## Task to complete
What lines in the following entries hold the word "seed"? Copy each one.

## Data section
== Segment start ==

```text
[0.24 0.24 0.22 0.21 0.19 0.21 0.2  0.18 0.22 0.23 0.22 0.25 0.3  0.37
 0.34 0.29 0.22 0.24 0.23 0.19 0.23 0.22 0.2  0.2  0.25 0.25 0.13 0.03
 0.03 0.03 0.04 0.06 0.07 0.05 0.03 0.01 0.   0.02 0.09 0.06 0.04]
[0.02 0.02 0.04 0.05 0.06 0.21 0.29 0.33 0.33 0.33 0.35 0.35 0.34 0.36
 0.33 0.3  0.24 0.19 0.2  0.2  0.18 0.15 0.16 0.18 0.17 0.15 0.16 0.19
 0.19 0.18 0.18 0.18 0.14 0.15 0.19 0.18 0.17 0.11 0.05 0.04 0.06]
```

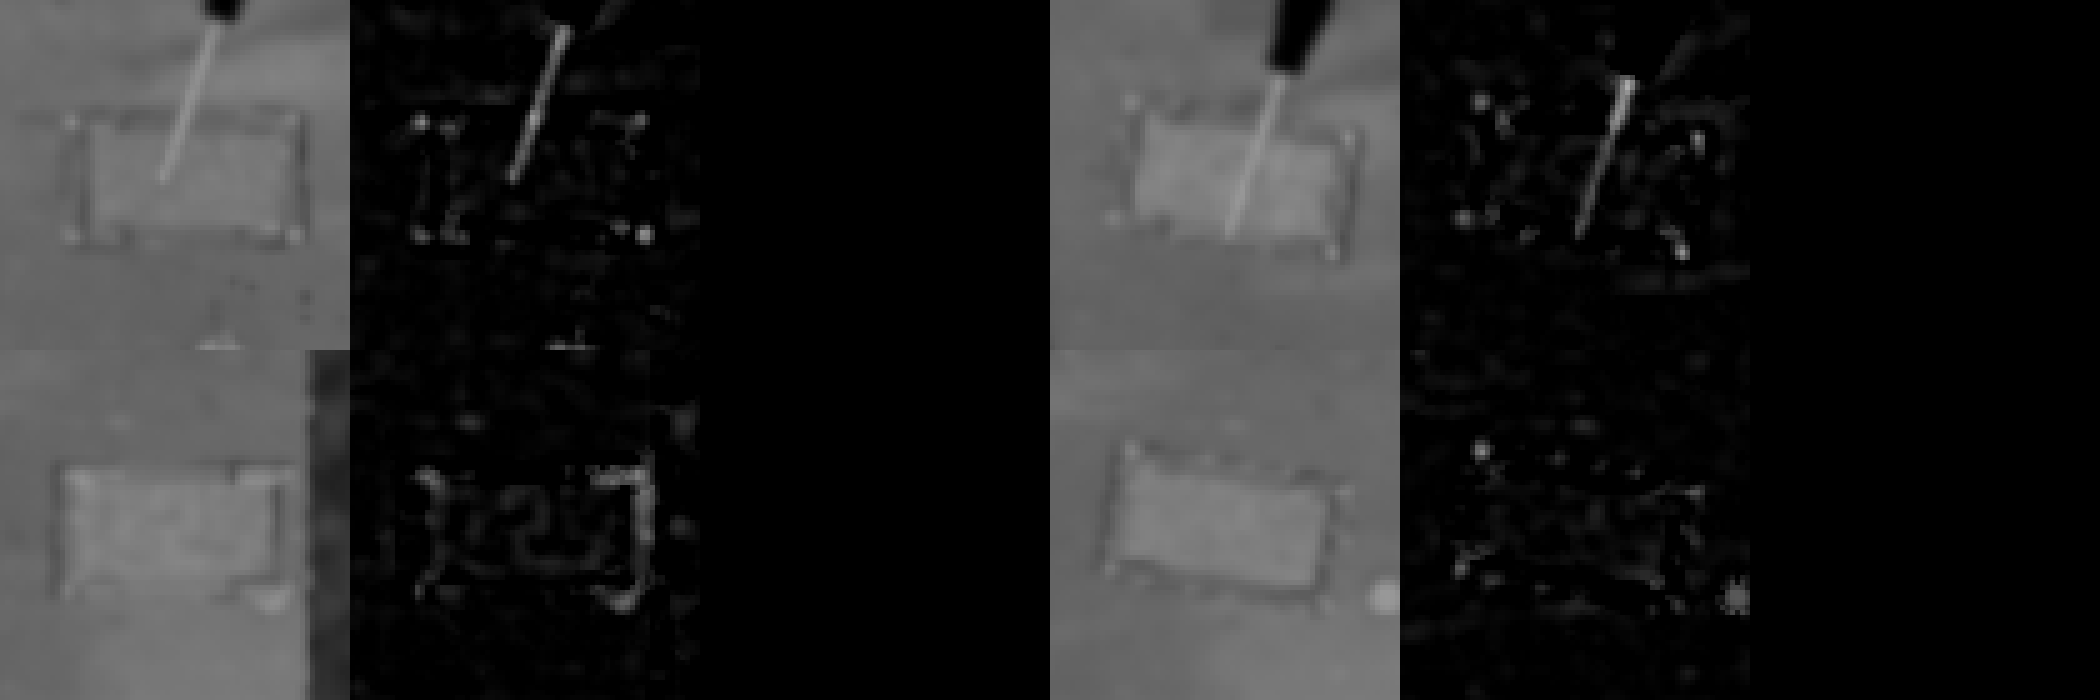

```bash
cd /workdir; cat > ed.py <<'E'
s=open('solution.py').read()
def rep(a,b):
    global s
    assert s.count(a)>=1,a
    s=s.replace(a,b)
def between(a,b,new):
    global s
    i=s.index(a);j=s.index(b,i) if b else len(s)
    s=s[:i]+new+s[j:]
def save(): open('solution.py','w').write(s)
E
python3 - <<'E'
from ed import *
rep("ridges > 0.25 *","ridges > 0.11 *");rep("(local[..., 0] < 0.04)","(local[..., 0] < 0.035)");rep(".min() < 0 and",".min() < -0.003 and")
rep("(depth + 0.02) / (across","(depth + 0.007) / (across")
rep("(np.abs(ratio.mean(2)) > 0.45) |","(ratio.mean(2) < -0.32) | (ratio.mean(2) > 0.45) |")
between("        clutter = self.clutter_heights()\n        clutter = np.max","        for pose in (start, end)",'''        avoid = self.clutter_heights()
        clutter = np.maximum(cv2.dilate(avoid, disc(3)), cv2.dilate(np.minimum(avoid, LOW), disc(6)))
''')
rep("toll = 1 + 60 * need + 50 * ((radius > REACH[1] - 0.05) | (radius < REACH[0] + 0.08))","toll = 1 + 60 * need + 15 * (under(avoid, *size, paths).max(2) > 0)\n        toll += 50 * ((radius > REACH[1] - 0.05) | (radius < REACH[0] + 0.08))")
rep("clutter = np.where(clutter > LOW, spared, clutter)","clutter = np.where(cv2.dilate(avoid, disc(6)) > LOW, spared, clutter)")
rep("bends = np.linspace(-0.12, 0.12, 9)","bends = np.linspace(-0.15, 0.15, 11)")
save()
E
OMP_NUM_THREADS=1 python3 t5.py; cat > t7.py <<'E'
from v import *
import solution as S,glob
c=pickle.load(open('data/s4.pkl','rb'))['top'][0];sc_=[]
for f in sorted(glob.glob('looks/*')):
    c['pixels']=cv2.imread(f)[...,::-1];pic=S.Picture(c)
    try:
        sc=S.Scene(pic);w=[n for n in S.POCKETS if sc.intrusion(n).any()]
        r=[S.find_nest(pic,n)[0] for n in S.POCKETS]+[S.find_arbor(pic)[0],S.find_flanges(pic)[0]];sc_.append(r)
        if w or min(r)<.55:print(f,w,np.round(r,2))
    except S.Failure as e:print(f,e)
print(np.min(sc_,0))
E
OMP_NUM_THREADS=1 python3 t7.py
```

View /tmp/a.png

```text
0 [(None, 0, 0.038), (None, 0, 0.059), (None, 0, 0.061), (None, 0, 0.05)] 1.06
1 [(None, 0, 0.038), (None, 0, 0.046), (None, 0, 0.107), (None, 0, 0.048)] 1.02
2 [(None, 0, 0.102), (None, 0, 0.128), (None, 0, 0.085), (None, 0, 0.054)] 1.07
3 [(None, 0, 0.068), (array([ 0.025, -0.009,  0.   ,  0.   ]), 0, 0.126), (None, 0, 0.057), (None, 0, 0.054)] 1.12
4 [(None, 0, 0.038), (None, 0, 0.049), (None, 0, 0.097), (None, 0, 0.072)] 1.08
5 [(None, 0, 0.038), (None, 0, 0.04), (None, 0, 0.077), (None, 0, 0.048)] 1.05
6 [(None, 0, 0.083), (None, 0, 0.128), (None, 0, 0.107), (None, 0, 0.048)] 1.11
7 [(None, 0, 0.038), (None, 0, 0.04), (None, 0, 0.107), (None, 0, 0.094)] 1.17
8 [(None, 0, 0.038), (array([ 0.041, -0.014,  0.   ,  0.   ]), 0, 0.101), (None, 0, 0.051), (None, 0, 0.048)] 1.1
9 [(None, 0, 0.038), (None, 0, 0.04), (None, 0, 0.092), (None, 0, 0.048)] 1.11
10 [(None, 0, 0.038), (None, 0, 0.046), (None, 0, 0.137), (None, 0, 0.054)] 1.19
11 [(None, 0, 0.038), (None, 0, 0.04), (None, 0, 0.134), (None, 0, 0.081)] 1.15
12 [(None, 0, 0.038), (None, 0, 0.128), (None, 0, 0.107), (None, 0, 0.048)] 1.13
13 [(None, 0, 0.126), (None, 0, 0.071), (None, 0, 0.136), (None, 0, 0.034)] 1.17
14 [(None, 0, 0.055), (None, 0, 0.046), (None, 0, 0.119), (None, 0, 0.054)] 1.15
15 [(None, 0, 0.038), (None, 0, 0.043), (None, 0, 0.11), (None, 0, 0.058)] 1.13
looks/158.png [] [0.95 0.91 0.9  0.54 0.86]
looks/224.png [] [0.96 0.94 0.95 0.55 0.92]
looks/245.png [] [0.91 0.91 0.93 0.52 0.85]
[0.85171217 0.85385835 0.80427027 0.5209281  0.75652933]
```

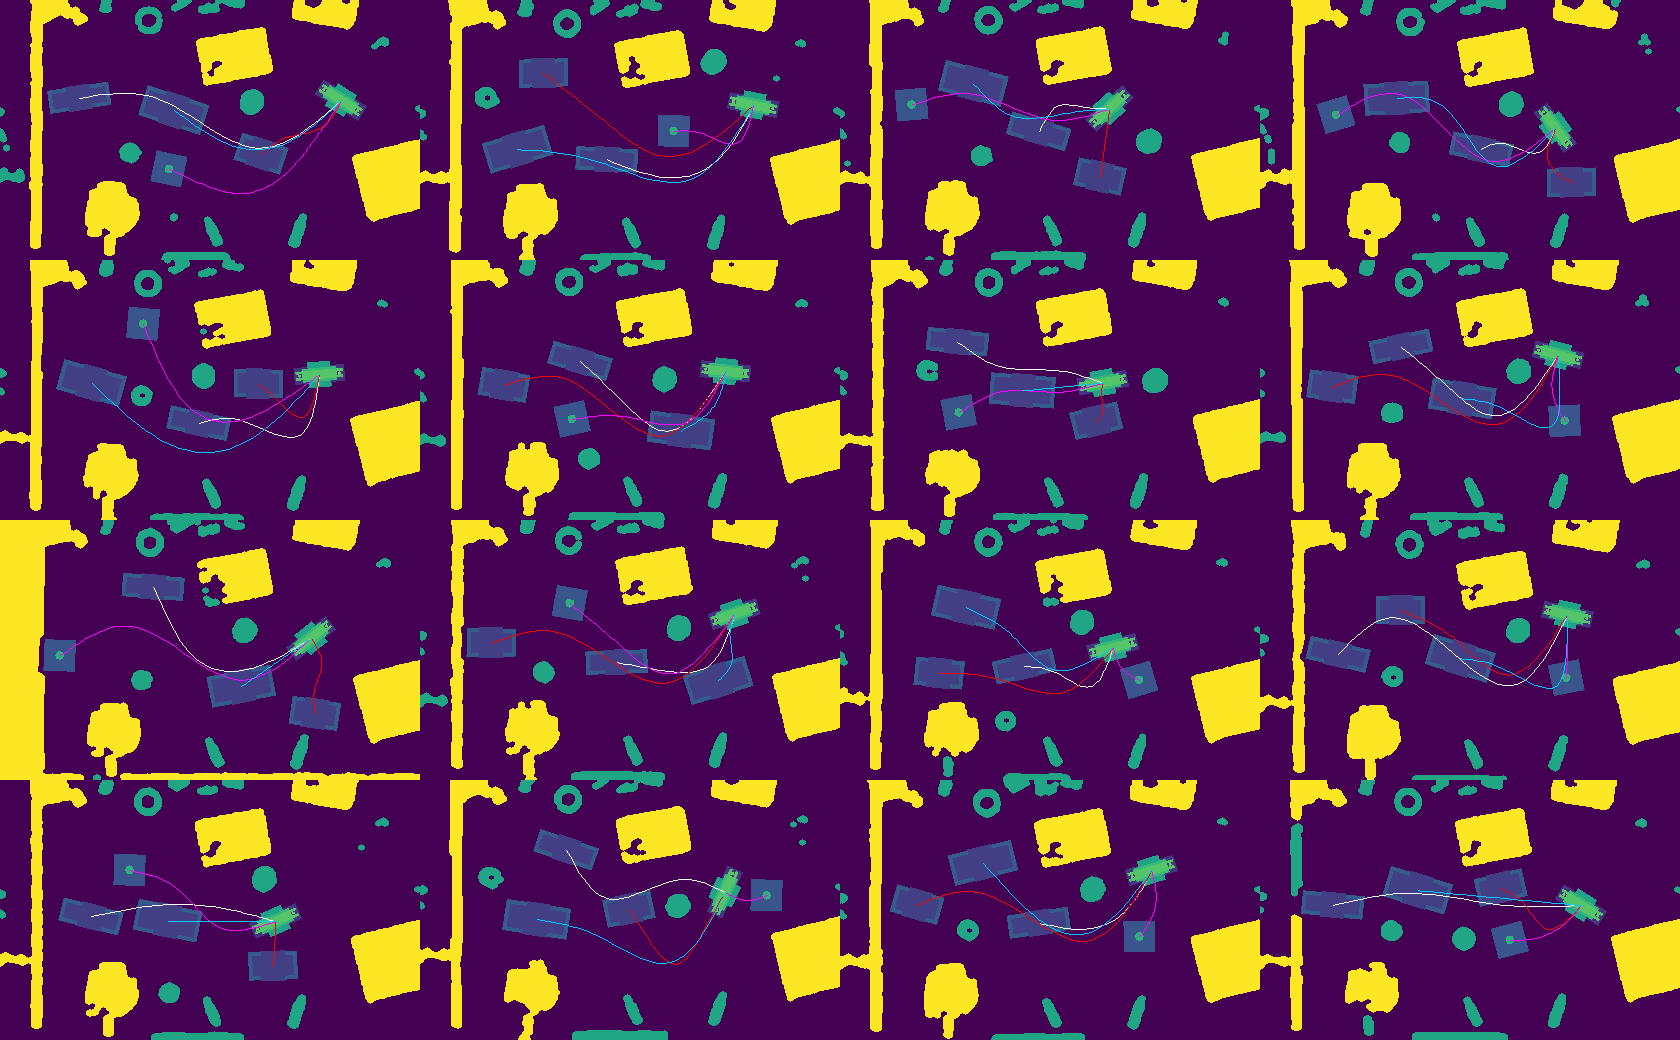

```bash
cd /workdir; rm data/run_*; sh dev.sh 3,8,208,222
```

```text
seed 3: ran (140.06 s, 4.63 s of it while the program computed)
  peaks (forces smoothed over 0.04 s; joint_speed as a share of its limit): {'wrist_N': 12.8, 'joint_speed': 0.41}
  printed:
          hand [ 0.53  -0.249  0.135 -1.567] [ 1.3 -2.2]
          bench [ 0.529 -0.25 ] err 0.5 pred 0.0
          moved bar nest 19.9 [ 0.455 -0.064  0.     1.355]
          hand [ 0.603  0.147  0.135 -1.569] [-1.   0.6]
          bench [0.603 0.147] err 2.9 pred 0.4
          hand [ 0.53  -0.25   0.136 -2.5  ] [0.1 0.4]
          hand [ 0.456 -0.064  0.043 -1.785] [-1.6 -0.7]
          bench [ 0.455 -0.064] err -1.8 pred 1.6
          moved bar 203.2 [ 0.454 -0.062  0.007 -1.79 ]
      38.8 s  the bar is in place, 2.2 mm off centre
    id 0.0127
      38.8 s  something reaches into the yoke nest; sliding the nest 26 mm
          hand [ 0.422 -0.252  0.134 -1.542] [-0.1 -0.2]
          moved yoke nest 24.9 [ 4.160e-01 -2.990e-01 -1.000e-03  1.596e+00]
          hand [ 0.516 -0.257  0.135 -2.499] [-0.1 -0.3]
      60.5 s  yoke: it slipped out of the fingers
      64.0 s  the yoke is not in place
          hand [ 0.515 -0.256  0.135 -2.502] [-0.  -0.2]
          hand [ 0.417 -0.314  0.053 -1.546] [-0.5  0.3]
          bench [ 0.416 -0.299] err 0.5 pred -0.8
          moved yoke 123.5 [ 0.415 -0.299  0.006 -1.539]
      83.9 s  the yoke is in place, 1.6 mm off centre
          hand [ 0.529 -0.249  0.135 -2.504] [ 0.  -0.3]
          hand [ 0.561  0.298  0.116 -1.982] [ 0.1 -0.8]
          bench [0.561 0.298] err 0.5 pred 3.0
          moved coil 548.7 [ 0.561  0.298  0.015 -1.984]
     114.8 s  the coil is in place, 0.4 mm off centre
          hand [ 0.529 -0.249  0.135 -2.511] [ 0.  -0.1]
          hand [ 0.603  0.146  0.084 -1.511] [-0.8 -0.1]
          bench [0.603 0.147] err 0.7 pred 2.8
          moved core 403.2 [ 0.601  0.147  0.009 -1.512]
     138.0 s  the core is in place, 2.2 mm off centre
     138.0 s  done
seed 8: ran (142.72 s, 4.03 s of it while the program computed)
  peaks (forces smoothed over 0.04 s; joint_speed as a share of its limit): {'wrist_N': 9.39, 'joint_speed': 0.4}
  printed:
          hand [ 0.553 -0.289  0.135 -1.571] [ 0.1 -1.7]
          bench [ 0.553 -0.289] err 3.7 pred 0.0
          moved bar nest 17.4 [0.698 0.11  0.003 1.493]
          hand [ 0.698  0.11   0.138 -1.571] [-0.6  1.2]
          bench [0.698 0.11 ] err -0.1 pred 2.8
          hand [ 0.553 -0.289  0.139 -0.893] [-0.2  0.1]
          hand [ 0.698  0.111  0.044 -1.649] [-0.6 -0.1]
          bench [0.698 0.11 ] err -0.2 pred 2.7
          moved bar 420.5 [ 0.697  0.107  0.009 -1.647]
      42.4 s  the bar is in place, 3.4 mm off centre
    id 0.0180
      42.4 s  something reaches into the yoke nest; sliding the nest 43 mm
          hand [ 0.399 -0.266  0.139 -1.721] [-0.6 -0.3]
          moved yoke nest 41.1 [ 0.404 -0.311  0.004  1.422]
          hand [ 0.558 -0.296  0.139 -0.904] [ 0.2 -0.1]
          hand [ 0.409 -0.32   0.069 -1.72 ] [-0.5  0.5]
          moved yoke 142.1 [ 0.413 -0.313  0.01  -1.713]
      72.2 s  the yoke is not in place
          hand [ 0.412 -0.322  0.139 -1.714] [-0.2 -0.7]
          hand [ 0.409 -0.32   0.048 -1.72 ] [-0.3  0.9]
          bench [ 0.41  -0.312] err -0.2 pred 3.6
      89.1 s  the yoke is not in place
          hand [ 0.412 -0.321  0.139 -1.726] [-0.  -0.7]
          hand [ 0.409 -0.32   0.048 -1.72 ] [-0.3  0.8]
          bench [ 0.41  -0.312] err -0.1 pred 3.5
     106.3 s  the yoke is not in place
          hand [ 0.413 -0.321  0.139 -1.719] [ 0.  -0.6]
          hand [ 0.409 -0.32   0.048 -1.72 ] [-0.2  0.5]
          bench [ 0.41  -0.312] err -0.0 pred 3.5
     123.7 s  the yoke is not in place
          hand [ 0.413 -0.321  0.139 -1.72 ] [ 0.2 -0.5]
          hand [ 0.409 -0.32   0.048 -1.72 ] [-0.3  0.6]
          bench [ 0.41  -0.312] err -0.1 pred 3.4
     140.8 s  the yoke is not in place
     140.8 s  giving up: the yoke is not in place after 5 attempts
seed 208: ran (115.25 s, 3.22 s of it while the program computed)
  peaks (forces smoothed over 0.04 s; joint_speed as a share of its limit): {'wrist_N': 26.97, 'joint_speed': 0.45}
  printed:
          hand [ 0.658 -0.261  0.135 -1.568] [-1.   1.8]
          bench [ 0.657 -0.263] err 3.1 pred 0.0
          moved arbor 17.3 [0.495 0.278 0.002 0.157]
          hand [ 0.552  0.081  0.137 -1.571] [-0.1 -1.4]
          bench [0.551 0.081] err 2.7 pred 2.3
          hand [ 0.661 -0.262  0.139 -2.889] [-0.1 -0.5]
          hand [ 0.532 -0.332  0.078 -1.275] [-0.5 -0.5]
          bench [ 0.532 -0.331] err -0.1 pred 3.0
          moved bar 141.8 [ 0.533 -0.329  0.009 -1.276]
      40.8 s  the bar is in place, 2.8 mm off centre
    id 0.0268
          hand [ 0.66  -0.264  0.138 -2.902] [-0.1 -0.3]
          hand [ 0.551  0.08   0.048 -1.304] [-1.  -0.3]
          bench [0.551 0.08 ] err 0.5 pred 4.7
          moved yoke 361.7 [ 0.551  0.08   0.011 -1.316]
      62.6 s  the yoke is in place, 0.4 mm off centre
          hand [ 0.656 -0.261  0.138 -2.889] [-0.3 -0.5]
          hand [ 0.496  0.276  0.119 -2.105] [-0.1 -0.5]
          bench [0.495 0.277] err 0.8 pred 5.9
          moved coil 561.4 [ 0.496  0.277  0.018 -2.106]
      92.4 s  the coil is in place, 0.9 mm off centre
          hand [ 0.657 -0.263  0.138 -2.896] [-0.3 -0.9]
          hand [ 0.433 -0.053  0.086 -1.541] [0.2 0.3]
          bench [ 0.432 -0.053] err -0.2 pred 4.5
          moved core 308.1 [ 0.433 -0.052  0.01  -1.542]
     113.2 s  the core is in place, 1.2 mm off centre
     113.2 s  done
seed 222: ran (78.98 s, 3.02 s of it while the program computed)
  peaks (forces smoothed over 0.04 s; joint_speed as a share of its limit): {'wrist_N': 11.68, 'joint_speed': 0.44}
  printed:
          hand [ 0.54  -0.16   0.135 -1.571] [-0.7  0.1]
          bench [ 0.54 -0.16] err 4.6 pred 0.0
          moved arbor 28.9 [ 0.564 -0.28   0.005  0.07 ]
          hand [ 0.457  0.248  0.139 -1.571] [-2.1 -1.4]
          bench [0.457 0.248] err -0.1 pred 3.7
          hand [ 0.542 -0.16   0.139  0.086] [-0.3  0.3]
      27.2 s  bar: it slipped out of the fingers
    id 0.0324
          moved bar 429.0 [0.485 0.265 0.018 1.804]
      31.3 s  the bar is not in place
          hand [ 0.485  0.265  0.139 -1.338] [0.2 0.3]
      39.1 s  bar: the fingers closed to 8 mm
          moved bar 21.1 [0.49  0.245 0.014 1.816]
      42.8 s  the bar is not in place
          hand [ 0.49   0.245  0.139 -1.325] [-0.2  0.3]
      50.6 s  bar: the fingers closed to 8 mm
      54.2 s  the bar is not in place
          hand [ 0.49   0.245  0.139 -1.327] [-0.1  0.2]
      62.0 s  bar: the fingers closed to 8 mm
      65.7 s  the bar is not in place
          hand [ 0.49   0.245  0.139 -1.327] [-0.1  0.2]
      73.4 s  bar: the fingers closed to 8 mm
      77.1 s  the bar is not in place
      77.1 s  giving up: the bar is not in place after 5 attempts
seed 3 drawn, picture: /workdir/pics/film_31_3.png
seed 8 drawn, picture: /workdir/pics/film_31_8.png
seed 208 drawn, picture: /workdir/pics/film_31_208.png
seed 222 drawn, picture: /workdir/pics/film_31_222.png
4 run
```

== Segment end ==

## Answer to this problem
seed 3: ran (140.06 s, 4.63 s of it while the program computed)
seed 8: ran (142.72 s, 4.03 s of it while the program computed)
seed 208: ran (115.25 s, 3.22 s of it while the program computed)
seed 222: ran (78.98 s, 3.02 s of it while the program computed)
seed 3 drawn, picture: /workdir/pics/film_31_3.png
seed 8 drawn, picture: /workdir/pics/film_31_8.png
seed 208 drawn, picture: /workdir/pics/film_31_208.png
seed 222 drawn, picture: /workdir/pics/film_31_222.png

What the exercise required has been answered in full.